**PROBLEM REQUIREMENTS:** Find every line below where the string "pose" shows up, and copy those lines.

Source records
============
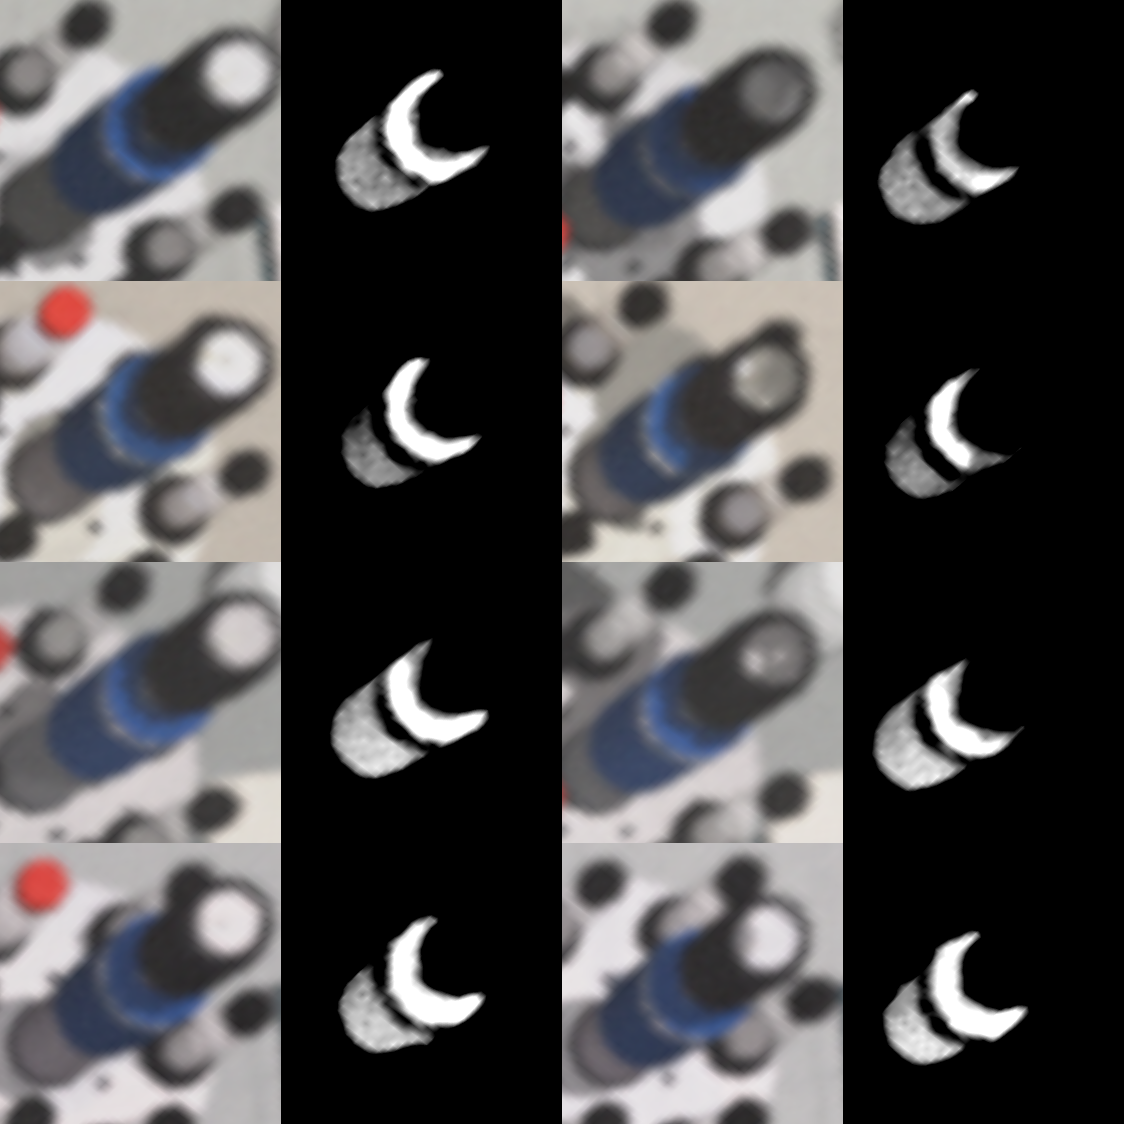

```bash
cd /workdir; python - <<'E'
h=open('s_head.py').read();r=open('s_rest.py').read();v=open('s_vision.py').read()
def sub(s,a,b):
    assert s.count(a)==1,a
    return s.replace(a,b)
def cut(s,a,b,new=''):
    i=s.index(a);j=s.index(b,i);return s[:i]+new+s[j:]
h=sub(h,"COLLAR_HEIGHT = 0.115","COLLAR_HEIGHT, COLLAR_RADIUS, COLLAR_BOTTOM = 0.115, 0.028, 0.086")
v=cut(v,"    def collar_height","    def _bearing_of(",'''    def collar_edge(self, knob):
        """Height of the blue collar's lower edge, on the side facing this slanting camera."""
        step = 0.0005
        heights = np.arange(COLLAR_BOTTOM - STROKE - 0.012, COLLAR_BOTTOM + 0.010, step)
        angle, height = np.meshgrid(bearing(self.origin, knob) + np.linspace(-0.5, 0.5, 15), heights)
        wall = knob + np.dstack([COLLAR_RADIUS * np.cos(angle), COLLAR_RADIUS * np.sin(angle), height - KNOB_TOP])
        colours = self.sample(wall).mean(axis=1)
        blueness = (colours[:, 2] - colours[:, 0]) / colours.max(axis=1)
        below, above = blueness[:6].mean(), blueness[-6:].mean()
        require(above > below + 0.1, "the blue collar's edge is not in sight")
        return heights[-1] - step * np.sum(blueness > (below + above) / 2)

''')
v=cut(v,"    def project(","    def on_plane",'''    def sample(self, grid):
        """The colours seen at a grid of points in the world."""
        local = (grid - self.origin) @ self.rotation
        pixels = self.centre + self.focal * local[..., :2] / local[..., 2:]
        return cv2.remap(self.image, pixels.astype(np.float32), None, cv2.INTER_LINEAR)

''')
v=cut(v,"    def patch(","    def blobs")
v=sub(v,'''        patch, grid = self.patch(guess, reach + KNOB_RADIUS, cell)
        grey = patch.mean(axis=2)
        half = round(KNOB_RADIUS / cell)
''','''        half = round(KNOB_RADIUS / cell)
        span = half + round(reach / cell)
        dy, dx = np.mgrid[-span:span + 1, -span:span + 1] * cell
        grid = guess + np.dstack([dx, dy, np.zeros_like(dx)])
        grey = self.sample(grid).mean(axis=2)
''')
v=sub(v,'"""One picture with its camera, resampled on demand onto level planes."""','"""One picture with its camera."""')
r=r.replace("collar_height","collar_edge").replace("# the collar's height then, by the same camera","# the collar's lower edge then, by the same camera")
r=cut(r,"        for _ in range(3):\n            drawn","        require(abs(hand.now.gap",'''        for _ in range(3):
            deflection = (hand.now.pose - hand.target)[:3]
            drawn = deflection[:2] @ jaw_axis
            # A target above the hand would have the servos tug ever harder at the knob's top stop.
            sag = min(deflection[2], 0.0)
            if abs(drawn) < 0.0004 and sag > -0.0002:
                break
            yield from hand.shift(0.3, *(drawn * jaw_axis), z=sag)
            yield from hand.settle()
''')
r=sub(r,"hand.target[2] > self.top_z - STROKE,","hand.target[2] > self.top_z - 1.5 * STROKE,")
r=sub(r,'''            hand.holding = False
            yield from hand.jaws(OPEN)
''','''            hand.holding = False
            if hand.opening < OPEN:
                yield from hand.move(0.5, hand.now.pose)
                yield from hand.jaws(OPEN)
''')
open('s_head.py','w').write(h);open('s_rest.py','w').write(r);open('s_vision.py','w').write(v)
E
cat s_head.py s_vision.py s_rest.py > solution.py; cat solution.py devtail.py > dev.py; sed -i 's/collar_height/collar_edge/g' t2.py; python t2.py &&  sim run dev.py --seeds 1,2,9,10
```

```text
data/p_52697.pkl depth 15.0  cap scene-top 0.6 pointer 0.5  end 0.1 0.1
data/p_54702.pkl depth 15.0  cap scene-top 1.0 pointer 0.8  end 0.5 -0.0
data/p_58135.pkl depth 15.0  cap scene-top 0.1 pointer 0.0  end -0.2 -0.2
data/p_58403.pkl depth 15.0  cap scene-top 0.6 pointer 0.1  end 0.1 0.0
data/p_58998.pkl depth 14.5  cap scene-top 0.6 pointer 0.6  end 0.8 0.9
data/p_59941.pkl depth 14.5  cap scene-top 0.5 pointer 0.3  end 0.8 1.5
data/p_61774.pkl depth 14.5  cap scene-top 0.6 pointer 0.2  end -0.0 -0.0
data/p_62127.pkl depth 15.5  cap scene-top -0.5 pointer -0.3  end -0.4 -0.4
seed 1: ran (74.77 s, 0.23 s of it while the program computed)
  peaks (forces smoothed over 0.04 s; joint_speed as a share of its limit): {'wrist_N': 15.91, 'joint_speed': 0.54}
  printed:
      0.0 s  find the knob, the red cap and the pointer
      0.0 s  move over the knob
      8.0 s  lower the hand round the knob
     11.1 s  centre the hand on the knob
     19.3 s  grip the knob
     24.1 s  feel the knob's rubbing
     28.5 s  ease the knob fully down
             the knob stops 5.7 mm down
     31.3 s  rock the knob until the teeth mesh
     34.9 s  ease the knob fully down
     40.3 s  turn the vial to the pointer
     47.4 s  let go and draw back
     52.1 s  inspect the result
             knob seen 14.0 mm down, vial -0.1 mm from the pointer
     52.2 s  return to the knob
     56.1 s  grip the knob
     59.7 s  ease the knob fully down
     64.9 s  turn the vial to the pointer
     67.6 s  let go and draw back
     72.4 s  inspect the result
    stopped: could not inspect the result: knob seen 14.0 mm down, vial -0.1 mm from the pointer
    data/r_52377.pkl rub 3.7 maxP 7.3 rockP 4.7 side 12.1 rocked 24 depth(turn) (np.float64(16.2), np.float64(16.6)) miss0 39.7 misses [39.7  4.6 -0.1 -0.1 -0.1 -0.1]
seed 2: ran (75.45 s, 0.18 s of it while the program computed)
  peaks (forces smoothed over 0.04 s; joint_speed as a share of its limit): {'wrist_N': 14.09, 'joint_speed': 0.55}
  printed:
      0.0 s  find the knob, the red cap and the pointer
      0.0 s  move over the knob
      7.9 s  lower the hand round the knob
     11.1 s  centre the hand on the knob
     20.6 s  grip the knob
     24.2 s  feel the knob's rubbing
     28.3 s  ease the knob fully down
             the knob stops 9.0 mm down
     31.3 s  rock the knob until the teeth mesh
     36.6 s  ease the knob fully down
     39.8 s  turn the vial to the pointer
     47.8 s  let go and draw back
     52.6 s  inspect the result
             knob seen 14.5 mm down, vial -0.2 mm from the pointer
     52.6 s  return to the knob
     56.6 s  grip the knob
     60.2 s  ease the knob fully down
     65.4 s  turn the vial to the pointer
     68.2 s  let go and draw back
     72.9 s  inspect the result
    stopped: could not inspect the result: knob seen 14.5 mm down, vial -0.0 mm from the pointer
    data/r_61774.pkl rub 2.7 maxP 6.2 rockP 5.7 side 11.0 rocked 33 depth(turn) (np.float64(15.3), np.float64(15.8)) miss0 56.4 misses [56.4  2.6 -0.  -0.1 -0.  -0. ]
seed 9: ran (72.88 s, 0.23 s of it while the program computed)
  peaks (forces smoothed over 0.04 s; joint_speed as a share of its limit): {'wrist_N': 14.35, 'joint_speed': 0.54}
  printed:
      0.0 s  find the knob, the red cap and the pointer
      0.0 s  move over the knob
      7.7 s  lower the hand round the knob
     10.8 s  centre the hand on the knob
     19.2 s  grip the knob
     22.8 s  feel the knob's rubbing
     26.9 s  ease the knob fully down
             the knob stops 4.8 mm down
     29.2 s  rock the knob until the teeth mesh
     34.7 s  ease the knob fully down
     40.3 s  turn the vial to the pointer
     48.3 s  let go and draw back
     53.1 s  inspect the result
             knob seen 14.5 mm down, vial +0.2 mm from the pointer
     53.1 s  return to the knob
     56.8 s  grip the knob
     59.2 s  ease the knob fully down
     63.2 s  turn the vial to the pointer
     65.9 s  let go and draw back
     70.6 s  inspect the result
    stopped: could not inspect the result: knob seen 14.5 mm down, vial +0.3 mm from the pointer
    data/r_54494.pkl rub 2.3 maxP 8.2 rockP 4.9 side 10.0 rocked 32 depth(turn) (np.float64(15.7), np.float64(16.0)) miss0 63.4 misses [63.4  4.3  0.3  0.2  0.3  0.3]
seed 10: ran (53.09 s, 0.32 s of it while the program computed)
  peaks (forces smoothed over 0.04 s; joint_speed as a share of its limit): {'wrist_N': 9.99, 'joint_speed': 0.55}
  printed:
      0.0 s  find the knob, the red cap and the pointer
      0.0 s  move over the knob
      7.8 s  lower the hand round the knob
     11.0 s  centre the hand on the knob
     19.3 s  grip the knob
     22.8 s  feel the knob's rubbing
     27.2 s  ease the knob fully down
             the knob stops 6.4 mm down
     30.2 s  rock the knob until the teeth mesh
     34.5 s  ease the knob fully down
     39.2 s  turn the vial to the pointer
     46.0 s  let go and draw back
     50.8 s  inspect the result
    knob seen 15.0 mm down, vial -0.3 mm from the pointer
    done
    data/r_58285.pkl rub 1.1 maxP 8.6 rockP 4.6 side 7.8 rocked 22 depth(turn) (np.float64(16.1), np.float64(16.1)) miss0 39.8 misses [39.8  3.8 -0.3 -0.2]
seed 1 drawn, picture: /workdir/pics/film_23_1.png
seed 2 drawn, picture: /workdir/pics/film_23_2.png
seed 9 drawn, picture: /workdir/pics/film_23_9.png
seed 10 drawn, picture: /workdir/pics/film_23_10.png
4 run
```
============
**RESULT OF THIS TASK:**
            deflection = (hand.now.pose - hand.target)[:3]
                yield from hand.move(0.5, hand.now.pose)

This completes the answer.